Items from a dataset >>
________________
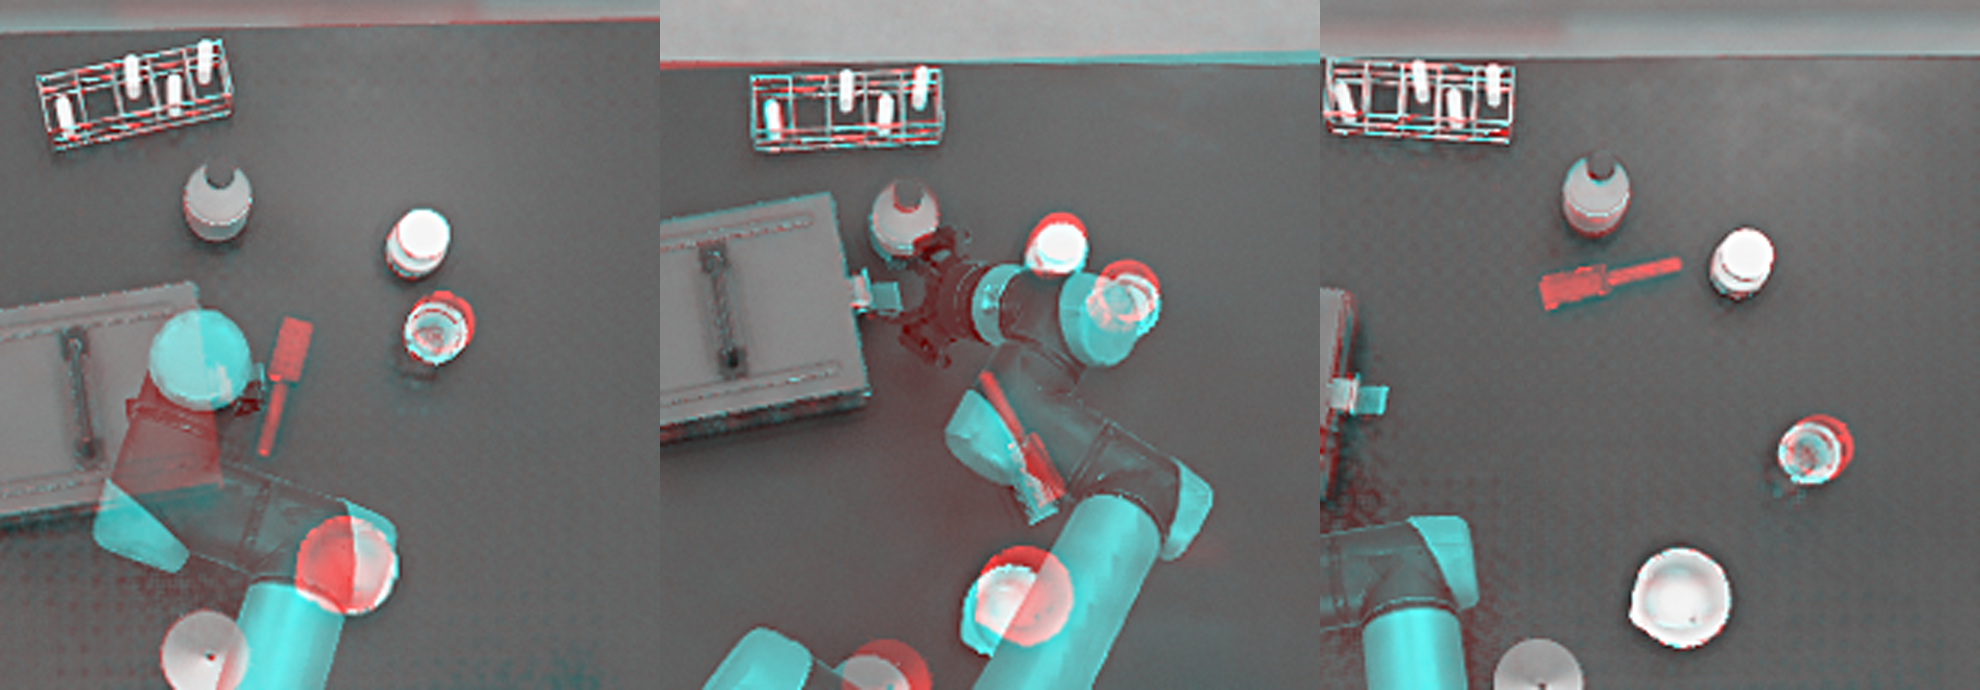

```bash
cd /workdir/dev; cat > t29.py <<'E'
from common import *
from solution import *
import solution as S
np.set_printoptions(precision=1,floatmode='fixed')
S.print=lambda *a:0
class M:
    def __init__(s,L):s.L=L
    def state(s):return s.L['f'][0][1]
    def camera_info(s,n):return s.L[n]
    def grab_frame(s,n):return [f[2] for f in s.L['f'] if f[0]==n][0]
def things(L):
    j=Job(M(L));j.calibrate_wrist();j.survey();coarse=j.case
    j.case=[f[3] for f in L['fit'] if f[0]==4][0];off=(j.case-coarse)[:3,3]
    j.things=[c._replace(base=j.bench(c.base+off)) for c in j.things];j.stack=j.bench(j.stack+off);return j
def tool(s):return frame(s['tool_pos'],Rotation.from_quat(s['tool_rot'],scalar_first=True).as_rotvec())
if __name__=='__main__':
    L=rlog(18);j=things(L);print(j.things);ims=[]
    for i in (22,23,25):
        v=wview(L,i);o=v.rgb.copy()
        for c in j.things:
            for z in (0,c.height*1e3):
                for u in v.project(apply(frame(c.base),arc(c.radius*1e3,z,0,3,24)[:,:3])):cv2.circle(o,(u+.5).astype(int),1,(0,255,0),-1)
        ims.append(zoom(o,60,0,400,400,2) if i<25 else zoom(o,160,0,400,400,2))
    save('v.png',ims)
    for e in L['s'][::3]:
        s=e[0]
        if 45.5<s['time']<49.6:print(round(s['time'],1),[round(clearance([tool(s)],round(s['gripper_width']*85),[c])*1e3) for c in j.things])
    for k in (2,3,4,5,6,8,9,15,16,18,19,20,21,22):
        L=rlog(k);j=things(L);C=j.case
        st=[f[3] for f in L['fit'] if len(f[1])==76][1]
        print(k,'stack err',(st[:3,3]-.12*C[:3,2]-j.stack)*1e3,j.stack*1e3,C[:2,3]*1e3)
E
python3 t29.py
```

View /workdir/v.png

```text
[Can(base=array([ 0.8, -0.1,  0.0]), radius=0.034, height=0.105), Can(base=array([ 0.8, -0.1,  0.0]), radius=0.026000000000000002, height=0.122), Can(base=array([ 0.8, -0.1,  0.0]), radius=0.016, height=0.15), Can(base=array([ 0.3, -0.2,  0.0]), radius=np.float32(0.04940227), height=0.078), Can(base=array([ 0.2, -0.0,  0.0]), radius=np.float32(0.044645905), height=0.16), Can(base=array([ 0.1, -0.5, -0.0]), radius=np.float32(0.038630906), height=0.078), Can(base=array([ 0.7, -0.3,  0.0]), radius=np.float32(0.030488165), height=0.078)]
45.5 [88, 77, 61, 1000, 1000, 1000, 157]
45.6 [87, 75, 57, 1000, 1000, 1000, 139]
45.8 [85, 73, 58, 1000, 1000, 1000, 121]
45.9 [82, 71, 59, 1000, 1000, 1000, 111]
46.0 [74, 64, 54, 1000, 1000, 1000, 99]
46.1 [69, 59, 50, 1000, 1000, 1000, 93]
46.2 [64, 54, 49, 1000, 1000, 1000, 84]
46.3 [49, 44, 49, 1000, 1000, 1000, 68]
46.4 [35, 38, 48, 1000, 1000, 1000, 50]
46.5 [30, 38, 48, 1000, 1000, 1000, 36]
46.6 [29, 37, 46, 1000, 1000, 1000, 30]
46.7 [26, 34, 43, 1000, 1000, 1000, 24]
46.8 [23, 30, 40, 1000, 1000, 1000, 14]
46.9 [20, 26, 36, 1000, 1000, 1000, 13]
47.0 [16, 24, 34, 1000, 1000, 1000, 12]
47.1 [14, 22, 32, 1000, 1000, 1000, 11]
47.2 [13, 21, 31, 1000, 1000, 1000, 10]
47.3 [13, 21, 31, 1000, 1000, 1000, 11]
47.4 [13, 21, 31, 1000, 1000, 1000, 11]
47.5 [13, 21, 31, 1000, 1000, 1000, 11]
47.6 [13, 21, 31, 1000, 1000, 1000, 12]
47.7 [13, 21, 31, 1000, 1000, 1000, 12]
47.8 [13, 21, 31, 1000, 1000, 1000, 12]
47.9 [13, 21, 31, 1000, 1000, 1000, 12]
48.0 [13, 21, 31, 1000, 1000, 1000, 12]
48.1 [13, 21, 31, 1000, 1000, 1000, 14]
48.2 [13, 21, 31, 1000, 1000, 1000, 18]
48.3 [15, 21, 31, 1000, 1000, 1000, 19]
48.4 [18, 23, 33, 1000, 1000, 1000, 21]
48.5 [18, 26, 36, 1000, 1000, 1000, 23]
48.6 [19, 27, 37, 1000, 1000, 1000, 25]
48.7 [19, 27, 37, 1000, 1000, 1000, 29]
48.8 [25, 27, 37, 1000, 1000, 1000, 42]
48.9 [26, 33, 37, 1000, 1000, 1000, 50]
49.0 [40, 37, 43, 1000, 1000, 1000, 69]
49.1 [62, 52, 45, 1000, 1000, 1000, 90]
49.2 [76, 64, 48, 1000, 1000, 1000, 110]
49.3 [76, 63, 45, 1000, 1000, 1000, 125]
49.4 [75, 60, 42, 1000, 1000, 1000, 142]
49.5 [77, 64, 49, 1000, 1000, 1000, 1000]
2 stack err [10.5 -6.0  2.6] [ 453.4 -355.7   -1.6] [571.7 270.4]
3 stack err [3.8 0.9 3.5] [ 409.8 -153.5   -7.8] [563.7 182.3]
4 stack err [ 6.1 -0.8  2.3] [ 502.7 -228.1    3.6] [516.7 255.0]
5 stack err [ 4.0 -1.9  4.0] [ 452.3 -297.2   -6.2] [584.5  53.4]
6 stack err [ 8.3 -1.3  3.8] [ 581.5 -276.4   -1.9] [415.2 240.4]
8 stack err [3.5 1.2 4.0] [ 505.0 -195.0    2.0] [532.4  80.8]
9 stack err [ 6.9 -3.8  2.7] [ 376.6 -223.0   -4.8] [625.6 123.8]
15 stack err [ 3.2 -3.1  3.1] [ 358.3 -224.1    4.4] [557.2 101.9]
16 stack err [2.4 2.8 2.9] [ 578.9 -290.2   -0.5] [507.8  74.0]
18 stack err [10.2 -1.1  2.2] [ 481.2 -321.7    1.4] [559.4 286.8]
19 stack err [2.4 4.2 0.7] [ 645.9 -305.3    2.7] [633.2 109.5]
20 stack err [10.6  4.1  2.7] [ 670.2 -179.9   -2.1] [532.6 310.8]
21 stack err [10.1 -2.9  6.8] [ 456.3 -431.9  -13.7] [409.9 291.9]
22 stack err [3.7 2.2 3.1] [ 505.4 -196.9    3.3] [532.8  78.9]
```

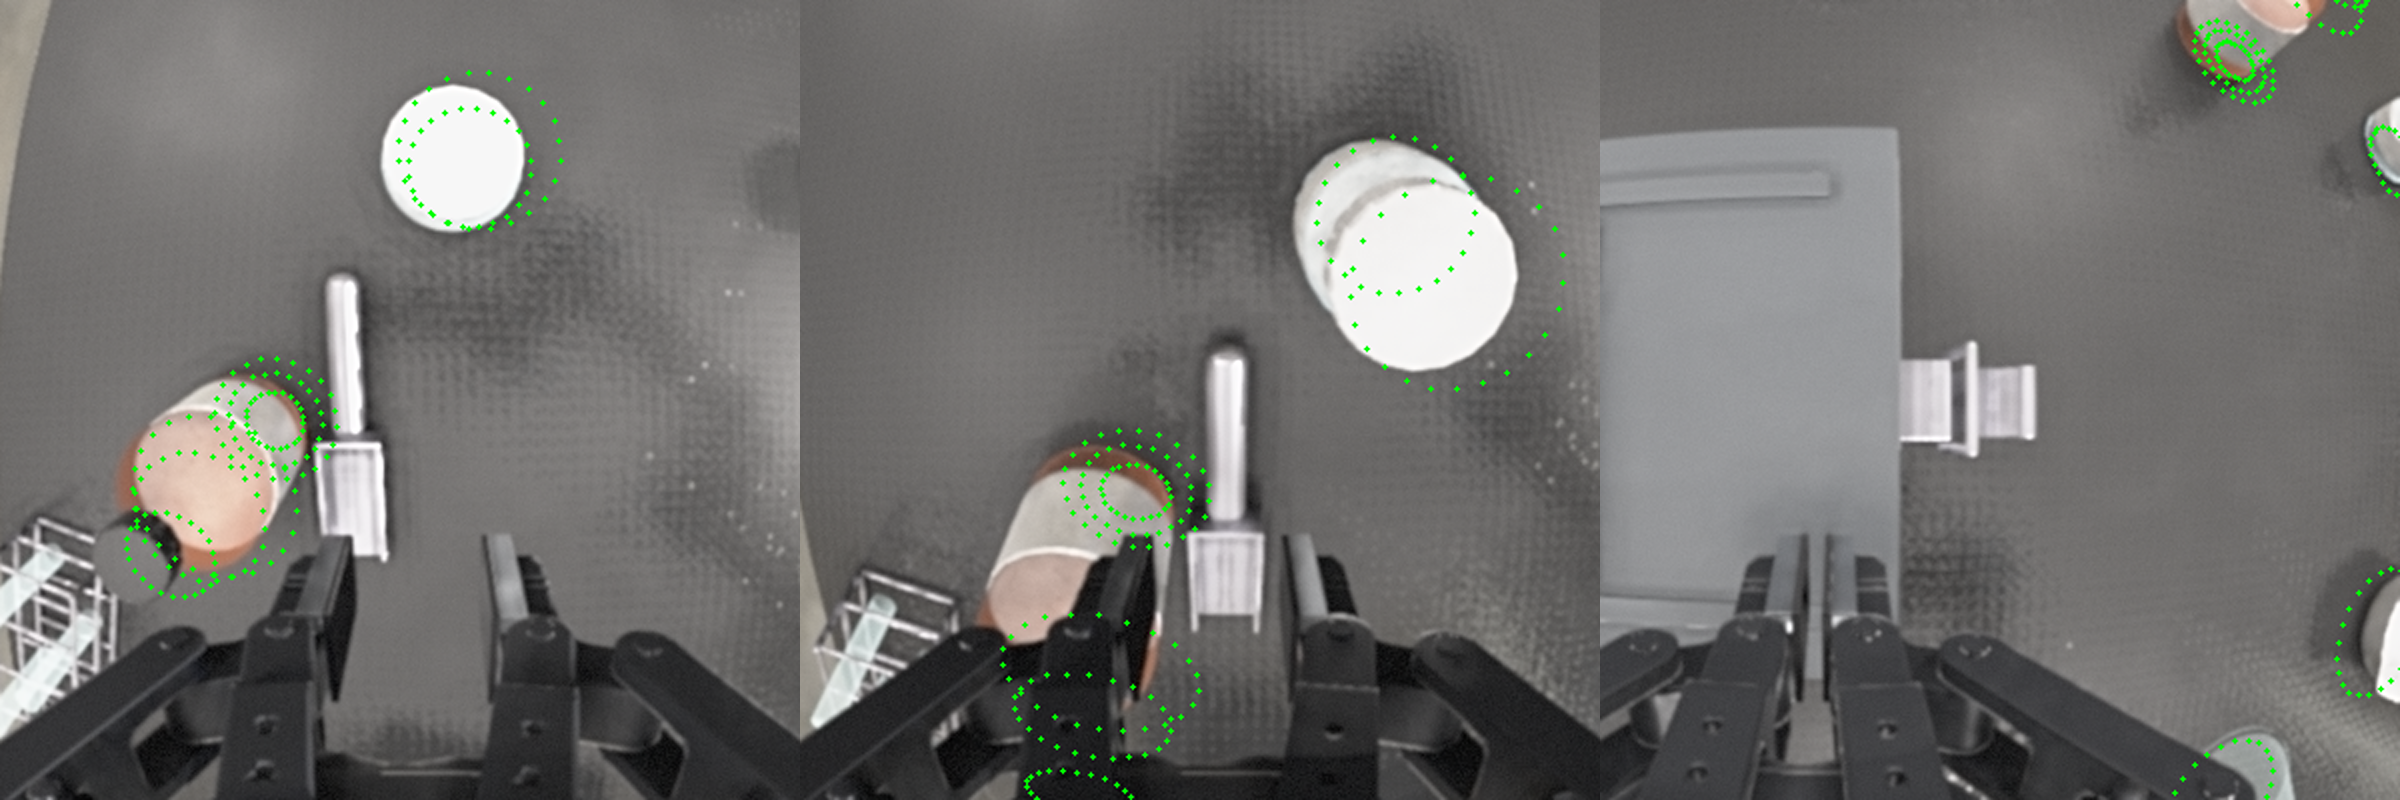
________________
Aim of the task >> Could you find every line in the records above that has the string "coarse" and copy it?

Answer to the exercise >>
    j=Job(M(L));j.calibrate_wrist();j.survey();coarse=j.case
    j.case=[f[3] for f in L['fit'] if f[0]==4][0];off=(j.case-coarse)[:3,3]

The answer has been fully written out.